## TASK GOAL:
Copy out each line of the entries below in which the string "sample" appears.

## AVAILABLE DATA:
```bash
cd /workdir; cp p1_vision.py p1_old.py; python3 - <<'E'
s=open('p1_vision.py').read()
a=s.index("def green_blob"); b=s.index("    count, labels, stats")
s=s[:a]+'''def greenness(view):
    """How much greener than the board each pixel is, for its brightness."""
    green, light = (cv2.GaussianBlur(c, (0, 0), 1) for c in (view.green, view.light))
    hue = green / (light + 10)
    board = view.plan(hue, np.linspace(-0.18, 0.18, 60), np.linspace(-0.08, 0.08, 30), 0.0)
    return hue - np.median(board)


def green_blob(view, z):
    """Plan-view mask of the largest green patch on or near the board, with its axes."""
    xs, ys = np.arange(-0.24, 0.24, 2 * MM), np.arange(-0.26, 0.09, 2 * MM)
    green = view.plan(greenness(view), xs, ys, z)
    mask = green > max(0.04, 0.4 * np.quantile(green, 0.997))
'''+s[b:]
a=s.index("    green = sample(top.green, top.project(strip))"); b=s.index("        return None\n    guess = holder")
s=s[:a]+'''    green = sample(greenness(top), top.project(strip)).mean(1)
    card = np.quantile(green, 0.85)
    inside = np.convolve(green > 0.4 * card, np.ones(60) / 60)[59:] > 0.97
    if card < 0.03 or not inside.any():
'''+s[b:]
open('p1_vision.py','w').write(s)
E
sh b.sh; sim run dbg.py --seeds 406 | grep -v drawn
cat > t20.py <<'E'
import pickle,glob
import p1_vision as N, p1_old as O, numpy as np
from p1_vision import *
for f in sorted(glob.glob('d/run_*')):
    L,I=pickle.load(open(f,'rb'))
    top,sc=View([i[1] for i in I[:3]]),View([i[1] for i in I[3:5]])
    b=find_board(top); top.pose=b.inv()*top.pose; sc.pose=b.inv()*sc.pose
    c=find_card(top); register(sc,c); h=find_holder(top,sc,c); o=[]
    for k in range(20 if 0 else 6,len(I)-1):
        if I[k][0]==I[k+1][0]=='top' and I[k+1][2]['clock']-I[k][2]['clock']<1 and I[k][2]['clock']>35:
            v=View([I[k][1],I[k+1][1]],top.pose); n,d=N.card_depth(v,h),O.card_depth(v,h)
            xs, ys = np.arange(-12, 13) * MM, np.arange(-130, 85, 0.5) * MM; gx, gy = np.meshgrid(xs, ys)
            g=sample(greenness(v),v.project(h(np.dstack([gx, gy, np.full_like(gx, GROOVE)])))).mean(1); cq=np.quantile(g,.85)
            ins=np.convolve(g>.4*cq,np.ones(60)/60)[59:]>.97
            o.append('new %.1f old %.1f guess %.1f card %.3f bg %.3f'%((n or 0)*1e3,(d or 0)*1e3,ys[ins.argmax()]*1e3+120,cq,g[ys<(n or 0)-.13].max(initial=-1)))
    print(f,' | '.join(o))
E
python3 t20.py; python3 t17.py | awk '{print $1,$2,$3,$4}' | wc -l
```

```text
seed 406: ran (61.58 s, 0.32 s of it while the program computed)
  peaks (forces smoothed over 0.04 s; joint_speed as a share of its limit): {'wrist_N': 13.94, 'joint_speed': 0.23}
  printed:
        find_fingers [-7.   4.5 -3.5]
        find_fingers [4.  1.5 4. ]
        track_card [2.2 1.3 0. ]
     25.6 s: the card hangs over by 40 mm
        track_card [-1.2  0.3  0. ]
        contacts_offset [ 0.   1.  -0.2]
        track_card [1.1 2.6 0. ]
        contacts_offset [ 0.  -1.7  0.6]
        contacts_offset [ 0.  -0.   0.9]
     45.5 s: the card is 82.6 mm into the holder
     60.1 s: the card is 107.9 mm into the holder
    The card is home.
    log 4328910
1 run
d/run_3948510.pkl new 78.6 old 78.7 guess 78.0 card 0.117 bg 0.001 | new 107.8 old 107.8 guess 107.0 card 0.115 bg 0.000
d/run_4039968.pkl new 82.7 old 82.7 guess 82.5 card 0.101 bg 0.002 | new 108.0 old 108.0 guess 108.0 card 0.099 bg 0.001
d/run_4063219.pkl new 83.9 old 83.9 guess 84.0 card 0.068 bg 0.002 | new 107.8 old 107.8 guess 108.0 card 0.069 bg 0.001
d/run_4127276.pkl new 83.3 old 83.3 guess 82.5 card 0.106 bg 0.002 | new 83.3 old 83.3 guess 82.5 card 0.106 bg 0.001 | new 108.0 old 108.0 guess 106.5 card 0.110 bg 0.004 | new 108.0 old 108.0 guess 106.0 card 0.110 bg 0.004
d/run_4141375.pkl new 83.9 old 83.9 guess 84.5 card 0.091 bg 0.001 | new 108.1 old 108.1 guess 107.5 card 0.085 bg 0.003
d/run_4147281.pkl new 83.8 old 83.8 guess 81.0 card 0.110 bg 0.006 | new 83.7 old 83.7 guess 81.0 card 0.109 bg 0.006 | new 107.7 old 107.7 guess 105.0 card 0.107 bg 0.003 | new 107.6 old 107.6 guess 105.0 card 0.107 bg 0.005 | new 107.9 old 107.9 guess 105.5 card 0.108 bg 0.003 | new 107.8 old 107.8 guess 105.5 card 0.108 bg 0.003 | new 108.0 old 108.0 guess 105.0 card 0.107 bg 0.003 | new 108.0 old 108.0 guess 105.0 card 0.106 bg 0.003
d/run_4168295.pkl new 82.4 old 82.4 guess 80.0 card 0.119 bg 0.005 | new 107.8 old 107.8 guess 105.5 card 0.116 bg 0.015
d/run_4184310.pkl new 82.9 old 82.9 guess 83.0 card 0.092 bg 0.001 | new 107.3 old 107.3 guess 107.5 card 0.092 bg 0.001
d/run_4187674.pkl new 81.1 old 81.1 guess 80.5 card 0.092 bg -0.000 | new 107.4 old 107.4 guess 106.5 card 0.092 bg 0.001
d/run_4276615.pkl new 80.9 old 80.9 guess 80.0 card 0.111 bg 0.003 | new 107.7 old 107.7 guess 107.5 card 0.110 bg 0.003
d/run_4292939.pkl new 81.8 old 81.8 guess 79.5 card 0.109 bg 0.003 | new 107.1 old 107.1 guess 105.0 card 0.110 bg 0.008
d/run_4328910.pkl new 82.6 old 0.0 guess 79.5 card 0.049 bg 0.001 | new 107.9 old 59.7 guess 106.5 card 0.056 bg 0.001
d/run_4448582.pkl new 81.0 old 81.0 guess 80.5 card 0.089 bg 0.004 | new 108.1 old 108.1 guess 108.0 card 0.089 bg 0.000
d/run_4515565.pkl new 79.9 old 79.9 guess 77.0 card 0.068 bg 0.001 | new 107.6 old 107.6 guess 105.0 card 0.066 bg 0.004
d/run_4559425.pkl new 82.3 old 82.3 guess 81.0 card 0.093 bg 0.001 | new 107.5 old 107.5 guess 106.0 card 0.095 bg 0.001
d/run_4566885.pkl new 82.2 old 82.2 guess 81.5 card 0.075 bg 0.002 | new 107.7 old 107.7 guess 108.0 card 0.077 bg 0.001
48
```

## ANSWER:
a=s.index("    green = sample(top.green, top.project(strip))"); b=s.index("        return None\n    guess = holder")
s=s[:a]+'''    green = sample(greenness(top), top.project(strip)).mean(1)
            g=sample(greenness(v),v.project(h(np.dstack([gx, gy, np.full_like(gx, GROOVE)])))).mean(1); cq=np.quantile(g,.85)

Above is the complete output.